In the xy plane, at what points does the graph of y=(x+a)(x+b) intersect the x-axis?

(1) a + b = -1
(2) the graph intersects the y axis at (0,-6)

OA
[Reveal] Spoiler:
C

Thanks.

X-intercepts of the function $$f(x)$$ or in our case the function (graph) $$y=(x+a)(x+b)$$ is the value(s) of $$x$$ for $$y=0$$. So basically the question asks to find the roots of quadratic equation $$(x+a)(x+b)=0$$.

$$(x+a)(x+b)=0$$ --> $$x^2+bx+ax+ab=0$$ --> $$x^2+(a+b)x+ab=0$$.

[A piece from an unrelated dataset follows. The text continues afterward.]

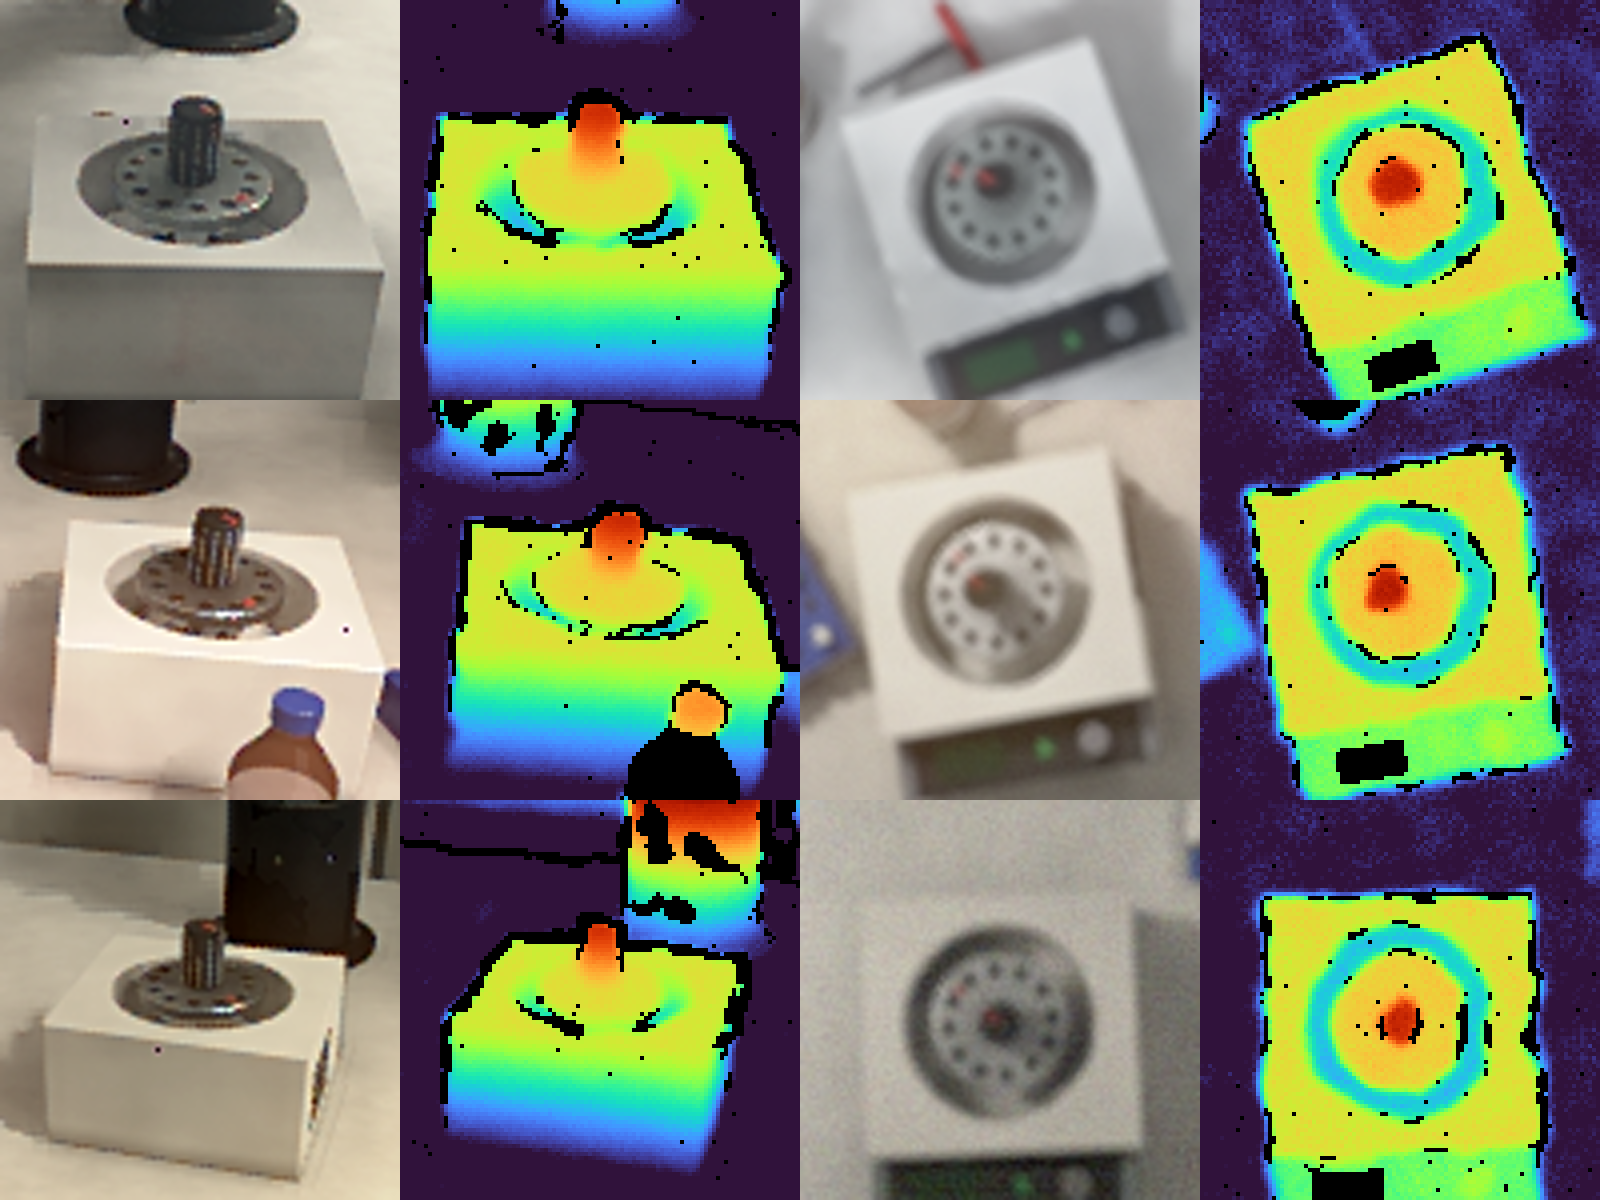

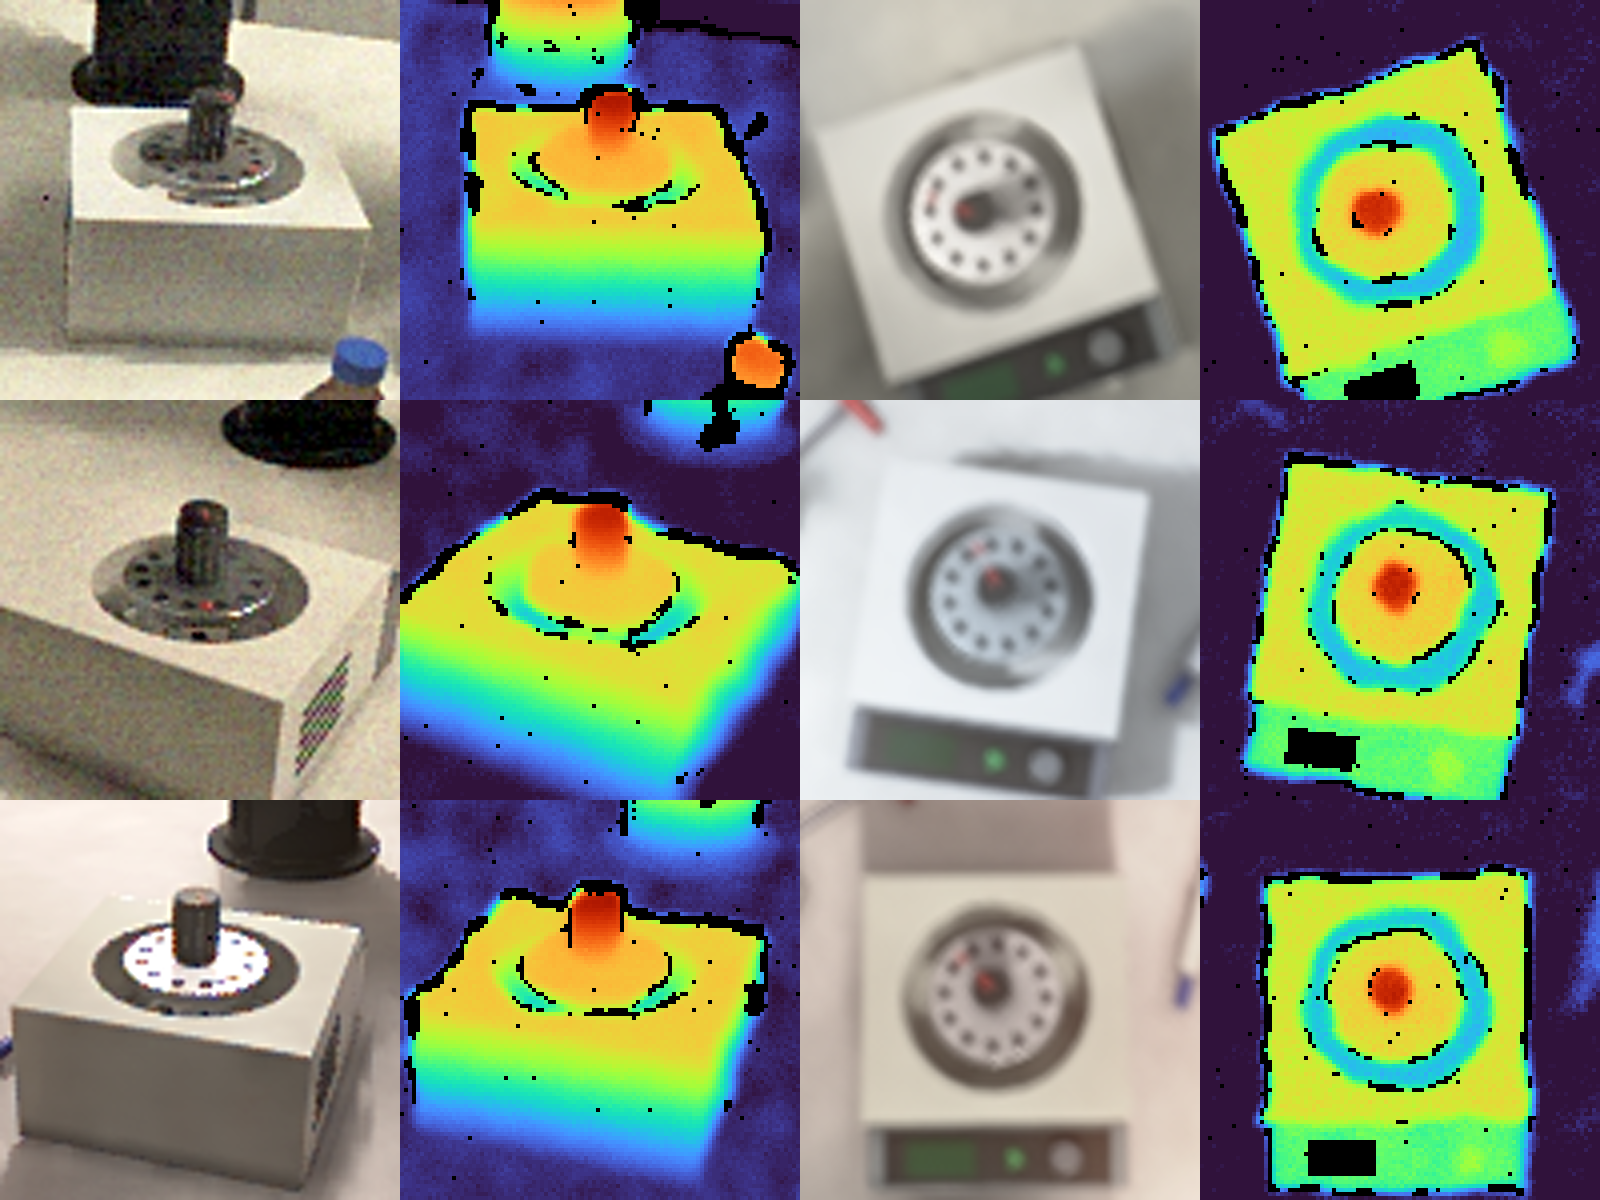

Statement (1) gives the value of $$a+b$$, but we don't know the value of $$ab$$ to solve the equation.

Statement (2) tells us the point of y-intercept, or the value of $$y$$ when $$x=0$$ --> $$y=(x+a)(x+b)=(0+a)(0+b)=ab=-6$$. We know the value of $$ab$$ but we don't know the value of $$a+b$$ to solve the equation.

Together we know the values of both $$a+b$$ and $$ab$$, hence we can solve the quadratic equation, which will be the x-intercepts of the given graph.

For more on this topic check Coordinate Geometry chapter of Math Book (link in my signature).

Hope it helps.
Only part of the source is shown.